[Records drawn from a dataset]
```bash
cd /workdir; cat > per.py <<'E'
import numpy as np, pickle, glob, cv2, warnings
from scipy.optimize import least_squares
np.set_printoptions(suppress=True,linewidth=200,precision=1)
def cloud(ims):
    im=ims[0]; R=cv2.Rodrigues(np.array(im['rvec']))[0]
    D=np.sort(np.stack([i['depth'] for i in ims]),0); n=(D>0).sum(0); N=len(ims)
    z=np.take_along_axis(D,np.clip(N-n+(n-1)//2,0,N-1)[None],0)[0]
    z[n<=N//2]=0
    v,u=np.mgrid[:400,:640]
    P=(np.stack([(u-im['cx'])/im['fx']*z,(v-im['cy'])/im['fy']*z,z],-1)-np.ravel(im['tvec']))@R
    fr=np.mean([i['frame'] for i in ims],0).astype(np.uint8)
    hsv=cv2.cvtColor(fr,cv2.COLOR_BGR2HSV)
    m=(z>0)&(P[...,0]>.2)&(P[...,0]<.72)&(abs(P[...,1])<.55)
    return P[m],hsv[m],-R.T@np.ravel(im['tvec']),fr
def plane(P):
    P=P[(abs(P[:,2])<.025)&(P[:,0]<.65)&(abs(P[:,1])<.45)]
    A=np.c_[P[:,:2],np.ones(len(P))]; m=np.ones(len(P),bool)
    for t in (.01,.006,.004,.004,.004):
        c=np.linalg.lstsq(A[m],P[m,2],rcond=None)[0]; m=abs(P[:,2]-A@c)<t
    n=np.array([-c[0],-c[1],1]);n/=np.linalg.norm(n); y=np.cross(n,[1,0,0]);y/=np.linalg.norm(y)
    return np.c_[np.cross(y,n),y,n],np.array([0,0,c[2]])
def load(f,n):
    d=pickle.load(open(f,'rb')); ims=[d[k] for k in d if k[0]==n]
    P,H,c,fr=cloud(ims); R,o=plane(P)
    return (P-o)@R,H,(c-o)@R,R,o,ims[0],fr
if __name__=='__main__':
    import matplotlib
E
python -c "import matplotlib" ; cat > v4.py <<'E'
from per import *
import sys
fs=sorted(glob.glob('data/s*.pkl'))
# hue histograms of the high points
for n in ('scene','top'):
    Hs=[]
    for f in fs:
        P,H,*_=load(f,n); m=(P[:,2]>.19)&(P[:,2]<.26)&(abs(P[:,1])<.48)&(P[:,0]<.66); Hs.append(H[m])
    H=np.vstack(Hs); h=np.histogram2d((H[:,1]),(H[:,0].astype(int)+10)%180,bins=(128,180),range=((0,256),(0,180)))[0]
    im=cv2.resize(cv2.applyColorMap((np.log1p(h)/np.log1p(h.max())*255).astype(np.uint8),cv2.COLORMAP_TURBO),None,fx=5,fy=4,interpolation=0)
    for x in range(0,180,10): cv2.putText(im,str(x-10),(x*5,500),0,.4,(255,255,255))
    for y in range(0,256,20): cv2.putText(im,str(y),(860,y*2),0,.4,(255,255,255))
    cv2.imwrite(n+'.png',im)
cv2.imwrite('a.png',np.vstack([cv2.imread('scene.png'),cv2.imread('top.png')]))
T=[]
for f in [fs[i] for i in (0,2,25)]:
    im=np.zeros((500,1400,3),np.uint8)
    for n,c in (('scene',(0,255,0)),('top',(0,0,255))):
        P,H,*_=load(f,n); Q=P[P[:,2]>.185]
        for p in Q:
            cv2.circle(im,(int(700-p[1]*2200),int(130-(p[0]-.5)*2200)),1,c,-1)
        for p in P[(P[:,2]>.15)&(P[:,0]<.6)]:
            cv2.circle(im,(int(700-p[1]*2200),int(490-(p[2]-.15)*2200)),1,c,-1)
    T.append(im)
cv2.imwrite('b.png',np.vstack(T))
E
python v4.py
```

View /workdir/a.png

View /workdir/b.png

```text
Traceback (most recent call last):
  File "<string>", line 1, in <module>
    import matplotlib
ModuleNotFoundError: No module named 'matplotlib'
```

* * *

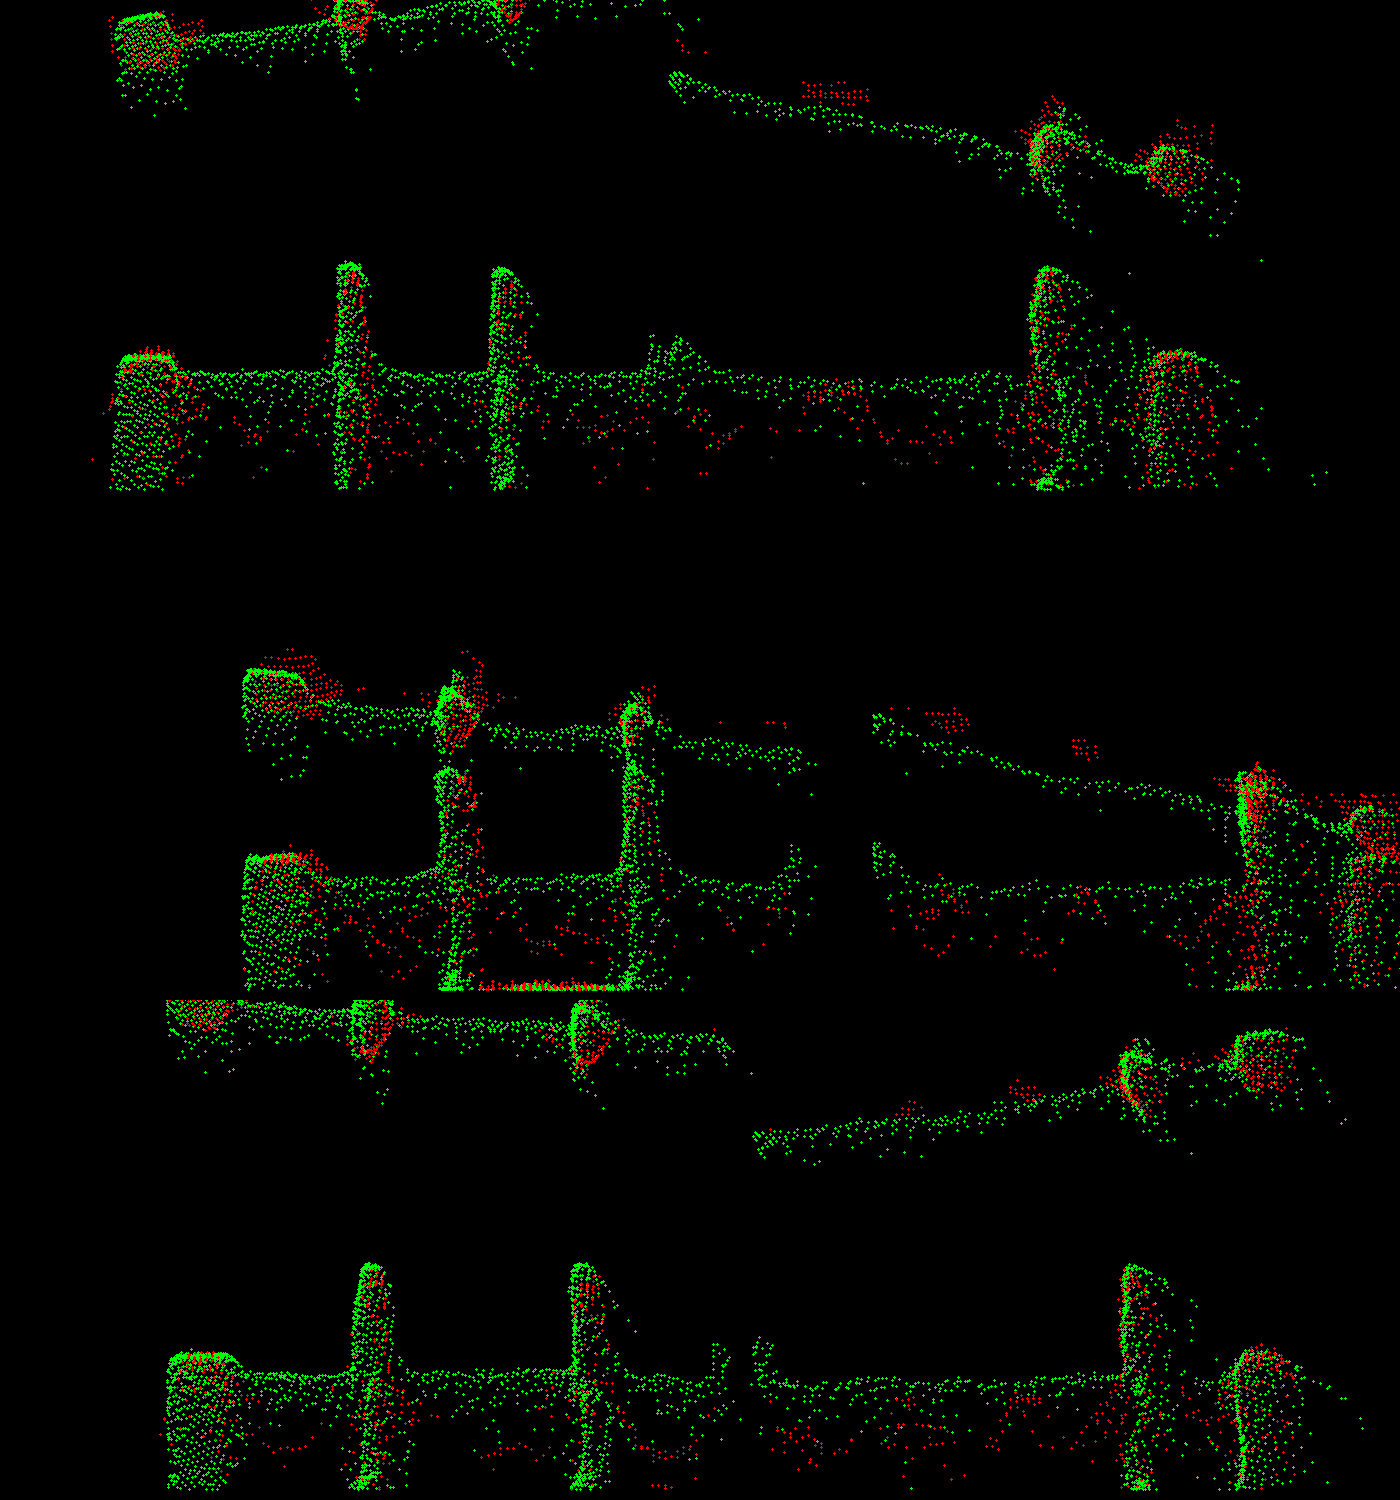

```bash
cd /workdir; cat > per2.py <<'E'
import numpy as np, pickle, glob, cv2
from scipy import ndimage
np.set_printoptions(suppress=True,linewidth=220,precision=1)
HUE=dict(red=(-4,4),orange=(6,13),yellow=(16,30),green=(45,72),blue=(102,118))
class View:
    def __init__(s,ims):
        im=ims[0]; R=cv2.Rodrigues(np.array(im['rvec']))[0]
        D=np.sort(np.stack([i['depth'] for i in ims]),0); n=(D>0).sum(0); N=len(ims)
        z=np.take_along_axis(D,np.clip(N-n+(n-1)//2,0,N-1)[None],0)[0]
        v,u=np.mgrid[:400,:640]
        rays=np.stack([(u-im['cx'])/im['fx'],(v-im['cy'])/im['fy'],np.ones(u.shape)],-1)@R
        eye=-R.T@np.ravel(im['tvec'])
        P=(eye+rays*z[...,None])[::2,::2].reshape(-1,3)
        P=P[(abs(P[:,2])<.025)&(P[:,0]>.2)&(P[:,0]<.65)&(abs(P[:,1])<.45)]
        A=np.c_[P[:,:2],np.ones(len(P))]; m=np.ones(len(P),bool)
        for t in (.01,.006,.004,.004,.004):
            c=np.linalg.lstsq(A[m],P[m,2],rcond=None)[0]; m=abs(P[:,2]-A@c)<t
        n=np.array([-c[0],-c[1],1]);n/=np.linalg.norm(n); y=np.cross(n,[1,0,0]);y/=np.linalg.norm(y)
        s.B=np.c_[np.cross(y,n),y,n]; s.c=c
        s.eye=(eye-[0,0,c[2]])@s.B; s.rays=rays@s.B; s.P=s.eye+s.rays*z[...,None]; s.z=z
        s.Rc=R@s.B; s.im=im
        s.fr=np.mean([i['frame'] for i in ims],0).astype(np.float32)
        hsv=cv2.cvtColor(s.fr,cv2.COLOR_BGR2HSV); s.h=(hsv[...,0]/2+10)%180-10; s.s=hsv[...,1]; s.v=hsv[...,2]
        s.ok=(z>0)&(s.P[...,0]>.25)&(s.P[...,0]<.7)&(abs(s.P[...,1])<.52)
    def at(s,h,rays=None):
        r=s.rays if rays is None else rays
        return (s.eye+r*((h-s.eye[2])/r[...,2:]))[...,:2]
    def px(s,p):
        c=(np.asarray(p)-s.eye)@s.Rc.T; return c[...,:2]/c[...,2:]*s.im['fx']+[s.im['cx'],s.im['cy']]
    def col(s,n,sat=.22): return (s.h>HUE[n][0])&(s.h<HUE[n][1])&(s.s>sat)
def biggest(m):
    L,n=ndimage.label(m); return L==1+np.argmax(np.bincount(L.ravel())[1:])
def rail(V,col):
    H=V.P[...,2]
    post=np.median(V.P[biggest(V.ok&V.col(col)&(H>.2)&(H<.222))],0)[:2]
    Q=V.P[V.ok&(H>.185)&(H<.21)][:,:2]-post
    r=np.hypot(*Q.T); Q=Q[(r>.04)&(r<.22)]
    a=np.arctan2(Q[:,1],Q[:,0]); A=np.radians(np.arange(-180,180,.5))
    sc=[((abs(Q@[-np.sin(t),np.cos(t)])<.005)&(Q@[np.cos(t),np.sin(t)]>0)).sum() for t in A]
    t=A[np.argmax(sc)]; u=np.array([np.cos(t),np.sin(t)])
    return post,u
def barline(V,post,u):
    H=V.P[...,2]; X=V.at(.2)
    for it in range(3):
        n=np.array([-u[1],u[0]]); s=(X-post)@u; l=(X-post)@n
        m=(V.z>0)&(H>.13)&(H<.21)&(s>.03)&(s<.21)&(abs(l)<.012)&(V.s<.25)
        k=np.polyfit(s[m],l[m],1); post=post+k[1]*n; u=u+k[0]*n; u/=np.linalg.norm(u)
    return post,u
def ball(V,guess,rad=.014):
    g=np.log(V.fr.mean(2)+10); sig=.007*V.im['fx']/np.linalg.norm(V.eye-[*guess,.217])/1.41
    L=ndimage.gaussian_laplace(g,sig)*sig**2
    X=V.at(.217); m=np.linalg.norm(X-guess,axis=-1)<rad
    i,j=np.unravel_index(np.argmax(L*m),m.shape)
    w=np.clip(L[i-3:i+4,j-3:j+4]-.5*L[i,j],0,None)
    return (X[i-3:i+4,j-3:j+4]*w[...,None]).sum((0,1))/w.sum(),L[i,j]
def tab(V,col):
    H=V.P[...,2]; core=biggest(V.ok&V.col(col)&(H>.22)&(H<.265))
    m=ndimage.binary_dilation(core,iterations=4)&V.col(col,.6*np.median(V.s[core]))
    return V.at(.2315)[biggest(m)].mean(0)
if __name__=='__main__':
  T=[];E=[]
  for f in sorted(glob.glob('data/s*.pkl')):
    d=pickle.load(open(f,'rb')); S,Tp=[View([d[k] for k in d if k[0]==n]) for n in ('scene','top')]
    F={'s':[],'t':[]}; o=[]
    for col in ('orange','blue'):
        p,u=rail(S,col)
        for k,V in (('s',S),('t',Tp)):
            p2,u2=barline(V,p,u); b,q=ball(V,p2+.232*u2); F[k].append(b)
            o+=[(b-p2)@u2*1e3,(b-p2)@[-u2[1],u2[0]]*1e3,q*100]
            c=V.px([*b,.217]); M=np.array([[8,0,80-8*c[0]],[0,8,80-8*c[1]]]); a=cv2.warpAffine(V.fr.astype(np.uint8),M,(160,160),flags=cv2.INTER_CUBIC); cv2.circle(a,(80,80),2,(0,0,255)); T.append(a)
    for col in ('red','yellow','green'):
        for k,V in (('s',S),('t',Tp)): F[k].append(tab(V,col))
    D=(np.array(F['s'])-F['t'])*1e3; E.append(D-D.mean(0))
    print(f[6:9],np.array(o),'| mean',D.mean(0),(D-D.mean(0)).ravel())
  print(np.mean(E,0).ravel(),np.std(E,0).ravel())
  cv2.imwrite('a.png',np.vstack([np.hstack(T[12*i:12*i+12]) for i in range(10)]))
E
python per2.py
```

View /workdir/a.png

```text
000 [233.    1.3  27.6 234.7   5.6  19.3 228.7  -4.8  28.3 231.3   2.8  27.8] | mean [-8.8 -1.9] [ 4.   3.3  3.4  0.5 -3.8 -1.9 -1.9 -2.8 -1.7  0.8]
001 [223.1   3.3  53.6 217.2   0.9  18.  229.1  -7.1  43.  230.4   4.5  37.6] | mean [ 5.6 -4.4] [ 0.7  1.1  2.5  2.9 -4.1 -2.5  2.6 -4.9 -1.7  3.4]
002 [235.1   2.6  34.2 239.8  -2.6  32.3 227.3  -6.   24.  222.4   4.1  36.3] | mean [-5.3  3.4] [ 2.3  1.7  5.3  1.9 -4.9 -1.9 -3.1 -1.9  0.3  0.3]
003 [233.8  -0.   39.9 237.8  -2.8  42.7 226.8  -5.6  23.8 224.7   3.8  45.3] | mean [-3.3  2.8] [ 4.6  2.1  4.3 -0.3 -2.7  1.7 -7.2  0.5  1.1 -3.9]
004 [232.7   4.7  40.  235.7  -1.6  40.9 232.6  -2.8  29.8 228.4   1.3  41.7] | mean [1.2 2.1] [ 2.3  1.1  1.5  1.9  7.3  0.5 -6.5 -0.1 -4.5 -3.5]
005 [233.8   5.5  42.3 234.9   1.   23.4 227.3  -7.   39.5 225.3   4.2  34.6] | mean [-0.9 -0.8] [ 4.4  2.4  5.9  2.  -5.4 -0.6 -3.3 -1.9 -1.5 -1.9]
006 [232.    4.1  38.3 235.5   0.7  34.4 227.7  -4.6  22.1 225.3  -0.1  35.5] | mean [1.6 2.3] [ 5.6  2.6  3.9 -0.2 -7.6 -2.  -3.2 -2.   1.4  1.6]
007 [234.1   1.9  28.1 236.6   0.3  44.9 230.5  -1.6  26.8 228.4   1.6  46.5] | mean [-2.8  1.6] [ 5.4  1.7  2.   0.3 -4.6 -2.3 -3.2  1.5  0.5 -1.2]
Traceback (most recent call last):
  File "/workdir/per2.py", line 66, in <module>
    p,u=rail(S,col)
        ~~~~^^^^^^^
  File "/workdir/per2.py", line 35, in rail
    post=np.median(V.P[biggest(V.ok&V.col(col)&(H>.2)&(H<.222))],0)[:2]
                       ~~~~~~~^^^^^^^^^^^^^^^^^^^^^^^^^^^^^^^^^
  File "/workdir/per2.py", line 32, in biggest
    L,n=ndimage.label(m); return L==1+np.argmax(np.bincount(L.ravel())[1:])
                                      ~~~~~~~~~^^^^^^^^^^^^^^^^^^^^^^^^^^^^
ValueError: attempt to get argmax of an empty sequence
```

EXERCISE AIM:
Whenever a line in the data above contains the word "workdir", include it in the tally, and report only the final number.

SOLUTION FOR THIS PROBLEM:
8